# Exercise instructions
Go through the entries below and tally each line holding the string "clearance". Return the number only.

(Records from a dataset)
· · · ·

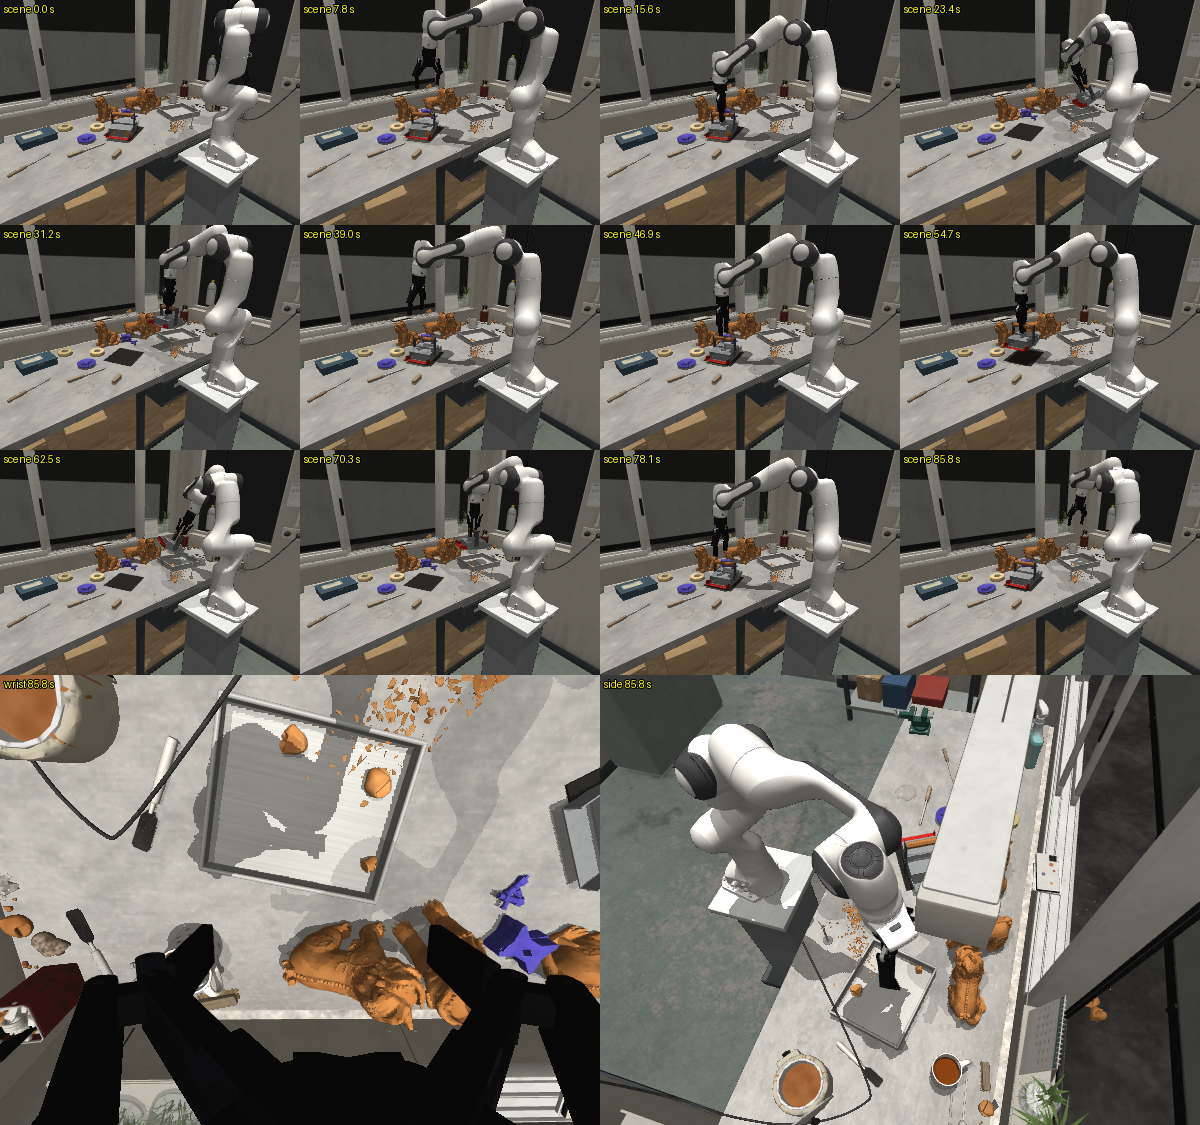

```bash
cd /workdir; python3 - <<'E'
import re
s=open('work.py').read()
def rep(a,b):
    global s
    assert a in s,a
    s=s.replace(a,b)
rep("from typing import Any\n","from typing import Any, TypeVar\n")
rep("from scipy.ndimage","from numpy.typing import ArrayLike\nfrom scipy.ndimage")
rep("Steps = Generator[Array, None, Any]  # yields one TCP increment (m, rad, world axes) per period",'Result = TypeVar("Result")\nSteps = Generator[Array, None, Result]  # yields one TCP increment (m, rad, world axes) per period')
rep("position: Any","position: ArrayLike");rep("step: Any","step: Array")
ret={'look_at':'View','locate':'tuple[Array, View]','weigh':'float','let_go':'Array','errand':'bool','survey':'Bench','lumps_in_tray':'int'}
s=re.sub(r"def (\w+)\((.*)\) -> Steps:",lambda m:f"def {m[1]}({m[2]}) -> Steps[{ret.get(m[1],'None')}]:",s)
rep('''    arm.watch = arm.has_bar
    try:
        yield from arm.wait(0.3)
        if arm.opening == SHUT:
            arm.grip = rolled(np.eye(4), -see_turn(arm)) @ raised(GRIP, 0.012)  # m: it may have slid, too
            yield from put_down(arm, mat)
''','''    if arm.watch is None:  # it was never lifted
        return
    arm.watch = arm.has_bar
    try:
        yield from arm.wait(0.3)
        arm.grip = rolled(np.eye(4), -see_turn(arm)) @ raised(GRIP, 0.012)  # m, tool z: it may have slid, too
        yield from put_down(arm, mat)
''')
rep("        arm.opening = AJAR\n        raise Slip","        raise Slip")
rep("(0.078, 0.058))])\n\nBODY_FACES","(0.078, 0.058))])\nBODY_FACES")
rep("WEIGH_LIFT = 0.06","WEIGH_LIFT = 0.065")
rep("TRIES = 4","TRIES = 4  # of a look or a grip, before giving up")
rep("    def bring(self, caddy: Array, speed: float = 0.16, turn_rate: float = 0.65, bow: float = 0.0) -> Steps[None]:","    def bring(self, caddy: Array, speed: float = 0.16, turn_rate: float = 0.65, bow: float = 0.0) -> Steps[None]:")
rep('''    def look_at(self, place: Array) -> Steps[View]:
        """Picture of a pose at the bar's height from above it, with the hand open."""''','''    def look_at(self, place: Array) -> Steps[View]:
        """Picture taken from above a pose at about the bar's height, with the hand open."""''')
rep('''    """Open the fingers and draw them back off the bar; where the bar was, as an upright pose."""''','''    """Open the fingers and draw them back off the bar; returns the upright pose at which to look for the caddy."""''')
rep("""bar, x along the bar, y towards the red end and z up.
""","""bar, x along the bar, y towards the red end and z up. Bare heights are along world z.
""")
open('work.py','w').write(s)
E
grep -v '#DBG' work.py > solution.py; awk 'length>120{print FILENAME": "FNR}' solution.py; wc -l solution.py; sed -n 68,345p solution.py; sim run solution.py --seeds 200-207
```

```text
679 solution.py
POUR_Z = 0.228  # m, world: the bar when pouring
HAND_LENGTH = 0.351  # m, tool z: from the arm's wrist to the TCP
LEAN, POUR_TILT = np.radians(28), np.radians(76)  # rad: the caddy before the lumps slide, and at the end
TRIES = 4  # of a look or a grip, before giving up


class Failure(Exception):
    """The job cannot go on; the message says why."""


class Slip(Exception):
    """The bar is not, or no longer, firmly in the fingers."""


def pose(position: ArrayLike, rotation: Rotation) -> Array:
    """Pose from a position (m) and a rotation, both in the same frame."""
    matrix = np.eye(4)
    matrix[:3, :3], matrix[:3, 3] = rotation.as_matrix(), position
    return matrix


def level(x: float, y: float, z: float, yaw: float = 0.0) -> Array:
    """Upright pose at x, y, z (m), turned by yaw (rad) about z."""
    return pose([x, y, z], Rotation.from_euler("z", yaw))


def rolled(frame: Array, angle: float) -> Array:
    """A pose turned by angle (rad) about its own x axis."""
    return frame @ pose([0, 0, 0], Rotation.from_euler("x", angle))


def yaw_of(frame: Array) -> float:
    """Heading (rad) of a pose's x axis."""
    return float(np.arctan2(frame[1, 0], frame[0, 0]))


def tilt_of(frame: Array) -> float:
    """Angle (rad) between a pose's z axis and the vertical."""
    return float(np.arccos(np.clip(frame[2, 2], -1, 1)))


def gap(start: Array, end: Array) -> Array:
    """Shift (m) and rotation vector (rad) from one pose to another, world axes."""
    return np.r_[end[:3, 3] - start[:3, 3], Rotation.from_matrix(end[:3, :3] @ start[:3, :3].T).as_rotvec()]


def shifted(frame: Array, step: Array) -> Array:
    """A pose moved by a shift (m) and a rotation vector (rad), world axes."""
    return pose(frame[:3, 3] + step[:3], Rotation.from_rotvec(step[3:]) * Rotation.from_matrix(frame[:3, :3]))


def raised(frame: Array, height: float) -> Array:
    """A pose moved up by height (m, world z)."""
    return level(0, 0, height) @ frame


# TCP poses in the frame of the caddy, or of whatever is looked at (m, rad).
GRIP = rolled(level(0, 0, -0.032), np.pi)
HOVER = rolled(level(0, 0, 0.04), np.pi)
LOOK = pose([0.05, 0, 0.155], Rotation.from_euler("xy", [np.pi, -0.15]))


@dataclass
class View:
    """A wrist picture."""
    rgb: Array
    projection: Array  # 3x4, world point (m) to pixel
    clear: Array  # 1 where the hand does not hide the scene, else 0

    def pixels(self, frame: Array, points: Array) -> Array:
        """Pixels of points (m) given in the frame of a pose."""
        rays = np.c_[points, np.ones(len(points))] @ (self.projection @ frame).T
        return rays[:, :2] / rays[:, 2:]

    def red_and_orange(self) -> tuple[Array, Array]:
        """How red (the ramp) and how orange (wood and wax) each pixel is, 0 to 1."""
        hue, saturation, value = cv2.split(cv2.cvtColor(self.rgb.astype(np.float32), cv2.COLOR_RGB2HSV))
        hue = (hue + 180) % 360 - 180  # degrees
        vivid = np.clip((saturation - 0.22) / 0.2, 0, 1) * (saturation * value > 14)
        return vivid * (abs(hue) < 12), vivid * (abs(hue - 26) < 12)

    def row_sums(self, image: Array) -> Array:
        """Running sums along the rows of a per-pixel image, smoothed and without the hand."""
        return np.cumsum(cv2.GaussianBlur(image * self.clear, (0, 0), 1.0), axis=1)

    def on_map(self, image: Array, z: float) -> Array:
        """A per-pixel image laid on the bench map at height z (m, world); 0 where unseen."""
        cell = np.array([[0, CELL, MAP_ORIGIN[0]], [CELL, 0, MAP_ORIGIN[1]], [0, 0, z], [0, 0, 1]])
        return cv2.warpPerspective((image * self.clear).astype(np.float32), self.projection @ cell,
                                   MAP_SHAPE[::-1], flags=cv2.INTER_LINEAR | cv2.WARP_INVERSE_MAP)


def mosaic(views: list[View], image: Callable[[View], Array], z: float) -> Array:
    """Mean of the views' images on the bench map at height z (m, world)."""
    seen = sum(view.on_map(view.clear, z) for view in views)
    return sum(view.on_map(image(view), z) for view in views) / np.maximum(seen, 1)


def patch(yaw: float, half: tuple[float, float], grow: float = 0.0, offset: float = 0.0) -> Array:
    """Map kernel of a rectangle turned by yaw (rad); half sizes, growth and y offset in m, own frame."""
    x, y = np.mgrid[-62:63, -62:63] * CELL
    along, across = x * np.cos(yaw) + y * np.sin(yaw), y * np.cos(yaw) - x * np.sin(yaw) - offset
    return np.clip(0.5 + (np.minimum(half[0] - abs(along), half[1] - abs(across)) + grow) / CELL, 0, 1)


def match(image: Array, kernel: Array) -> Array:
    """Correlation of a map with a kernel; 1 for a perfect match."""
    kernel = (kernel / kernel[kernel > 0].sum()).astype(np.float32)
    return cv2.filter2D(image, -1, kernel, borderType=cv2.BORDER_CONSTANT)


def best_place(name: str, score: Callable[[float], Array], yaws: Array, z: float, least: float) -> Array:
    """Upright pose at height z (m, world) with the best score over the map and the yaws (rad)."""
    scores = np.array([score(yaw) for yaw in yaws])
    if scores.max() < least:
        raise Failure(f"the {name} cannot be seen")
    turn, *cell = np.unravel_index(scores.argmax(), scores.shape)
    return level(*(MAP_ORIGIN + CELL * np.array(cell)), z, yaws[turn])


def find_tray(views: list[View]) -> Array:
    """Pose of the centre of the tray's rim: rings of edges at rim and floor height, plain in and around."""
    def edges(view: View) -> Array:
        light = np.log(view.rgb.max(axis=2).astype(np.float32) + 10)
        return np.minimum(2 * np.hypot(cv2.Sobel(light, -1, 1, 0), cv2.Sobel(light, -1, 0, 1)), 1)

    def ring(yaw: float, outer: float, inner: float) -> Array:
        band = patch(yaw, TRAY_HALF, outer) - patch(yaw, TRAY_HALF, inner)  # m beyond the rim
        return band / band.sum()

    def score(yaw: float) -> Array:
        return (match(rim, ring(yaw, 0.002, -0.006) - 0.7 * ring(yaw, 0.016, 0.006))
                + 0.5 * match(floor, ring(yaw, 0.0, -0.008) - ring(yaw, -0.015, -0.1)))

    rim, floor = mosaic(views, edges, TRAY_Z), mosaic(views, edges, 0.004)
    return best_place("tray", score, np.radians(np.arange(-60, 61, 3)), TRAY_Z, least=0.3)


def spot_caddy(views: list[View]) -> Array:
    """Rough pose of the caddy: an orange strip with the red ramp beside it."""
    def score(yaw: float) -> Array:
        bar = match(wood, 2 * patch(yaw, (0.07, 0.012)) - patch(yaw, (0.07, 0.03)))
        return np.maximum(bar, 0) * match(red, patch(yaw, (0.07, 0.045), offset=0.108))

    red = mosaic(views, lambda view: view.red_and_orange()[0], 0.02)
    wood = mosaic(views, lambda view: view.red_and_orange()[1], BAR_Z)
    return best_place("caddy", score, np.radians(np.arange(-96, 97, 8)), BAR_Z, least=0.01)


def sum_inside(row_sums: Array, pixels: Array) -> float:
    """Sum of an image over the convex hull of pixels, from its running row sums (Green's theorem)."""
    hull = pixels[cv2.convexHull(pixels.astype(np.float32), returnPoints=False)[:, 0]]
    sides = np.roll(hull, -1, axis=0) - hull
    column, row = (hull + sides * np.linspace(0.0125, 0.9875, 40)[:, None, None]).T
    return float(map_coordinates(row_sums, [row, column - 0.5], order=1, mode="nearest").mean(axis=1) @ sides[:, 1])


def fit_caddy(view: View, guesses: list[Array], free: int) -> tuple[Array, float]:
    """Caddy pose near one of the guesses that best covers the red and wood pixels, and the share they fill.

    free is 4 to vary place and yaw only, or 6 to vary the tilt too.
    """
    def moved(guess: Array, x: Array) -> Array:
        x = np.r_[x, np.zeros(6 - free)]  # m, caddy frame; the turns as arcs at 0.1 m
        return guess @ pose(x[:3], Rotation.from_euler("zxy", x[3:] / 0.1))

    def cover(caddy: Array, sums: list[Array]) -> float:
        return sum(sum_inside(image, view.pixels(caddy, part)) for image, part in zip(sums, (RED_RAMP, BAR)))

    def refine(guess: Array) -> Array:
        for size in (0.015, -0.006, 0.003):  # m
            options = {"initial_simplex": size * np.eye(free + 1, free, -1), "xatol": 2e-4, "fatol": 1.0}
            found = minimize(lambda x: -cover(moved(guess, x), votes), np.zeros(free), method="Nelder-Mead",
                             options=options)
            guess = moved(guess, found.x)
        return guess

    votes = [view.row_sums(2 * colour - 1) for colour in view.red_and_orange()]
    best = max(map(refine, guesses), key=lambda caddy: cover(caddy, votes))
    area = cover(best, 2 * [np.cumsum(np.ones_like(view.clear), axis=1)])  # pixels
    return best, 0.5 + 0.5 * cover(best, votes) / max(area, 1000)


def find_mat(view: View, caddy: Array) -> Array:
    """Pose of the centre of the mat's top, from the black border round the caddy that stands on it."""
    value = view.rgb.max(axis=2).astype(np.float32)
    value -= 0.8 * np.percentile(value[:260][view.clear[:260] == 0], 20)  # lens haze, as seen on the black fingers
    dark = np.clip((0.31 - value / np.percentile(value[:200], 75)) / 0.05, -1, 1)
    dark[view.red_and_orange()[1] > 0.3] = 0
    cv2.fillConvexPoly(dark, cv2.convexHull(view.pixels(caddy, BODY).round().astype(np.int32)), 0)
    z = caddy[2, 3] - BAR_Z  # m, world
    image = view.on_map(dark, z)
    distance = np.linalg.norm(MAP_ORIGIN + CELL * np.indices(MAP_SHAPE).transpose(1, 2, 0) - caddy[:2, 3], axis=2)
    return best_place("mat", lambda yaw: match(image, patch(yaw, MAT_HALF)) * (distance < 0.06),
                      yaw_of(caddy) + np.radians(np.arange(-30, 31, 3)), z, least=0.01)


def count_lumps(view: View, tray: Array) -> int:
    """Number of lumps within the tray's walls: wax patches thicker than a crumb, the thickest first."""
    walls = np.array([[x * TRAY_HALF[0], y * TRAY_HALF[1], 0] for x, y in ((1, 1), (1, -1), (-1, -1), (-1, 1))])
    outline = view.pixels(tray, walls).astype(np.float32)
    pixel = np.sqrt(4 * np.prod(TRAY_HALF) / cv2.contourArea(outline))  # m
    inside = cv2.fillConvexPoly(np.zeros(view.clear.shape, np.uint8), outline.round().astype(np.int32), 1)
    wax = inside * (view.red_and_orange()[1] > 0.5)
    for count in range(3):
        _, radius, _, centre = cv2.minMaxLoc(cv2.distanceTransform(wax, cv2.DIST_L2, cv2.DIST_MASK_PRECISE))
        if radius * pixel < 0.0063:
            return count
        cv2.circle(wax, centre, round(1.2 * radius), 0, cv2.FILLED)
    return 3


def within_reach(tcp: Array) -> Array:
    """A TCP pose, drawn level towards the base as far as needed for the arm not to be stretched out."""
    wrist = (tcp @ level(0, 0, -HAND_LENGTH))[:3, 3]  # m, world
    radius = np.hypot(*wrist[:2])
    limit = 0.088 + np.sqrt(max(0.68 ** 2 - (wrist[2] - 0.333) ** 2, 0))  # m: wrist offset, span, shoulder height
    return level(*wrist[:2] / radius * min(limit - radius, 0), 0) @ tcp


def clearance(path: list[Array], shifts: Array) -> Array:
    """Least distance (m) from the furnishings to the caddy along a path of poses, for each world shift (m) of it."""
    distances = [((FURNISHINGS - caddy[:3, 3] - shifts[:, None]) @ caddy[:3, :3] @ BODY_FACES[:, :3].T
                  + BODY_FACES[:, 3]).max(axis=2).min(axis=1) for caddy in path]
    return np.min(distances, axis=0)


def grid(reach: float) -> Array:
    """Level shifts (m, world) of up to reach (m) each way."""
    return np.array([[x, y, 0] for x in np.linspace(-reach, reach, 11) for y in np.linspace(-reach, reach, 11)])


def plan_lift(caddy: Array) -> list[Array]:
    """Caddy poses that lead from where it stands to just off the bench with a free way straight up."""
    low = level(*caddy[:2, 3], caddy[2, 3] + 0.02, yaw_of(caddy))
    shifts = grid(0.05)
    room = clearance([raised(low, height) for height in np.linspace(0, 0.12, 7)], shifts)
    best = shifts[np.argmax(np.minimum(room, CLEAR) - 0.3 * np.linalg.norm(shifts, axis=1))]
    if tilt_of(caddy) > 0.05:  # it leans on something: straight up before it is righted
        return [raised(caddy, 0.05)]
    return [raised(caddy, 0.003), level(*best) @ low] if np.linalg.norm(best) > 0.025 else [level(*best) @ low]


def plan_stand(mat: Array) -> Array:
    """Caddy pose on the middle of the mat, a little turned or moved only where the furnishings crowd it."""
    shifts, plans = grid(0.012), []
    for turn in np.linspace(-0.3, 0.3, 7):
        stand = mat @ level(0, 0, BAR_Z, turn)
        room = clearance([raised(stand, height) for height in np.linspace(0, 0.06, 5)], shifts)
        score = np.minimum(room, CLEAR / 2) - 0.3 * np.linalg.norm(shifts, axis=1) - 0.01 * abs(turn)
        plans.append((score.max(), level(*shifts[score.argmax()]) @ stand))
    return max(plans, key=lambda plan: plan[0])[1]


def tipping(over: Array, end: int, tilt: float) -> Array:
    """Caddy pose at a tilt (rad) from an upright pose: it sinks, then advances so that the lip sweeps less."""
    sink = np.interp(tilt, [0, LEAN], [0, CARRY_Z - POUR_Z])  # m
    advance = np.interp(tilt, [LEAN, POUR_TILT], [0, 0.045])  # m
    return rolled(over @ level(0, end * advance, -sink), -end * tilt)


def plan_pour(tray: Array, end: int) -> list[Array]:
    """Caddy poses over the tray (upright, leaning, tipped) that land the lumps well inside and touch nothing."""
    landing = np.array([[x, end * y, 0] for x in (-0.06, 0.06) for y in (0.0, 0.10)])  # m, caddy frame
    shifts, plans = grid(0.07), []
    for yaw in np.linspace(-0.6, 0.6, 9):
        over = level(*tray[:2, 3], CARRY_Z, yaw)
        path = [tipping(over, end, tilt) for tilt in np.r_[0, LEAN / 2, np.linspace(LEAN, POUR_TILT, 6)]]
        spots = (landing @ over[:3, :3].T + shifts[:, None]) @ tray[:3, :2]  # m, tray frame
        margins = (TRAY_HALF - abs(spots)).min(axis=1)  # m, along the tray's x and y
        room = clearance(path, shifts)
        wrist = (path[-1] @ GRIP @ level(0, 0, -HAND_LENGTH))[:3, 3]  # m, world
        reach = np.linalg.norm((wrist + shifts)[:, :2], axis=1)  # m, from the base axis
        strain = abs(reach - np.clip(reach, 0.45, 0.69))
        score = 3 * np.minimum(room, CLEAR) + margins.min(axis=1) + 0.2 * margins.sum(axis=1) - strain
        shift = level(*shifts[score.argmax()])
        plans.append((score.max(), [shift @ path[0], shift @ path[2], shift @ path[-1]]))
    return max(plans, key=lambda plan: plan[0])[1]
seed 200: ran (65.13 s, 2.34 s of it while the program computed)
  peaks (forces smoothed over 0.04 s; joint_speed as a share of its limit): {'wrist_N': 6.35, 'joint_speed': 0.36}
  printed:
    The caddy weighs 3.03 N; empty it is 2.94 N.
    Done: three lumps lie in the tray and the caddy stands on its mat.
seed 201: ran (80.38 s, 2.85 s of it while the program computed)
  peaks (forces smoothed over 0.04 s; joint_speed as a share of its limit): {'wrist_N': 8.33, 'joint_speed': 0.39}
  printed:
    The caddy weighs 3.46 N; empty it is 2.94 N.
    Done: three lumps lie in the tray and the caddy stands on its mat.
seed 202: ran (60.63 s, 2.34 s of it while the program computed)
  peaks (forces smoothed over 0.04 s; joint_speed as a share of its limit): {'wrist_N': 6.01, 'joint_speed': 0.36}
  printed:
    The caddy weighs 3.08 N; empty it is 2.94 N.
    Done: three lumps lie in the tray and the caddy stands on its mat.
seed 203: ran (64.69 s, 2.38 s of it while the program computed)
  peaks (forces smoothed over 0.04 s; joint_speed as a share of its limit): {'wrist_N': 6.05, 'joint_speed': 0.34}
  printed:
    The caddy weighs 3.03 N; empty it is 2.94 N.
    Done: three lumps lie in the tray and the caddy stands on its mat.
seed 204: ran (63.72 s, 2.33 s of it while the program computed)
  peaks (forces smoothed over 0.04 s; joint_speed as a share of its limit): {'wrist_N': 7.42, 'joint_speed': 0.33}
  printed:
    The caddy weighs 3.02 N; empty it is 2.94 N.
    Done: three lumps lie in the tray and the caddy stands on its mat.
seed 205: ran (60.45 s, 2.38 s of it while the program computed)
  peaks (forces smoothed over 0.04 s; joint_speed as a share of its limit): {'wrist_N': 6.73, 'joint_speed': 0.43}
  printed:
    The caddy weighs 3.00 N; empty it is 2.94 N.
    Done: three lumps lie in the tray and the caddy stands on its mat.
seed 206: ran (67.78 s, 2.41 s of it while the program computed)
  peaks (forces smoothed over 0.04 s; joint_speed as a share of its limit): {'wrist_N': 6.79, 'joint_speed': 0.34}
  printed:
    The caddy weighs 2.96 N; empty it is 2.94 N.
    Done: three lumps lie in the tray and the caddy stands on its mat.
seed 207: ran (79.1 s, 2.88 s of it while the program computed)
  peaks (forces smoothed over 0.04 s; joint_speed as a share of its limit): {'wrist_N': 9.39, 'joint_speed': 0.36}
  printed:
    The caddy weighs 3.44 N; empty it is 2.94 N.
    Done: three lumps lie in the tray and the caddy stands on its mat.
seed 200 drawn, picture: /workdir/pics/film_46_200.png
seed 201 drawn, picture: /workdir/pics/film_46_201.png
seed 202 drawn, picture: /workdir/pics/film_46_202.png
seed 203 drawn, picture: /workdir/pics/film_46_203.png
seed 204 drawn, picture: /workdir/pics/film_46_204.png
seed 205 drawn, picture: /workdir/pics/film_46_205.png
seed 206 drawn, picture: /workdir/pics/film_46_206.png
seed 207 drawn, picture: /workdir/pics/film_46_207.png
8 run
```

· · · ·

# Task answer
4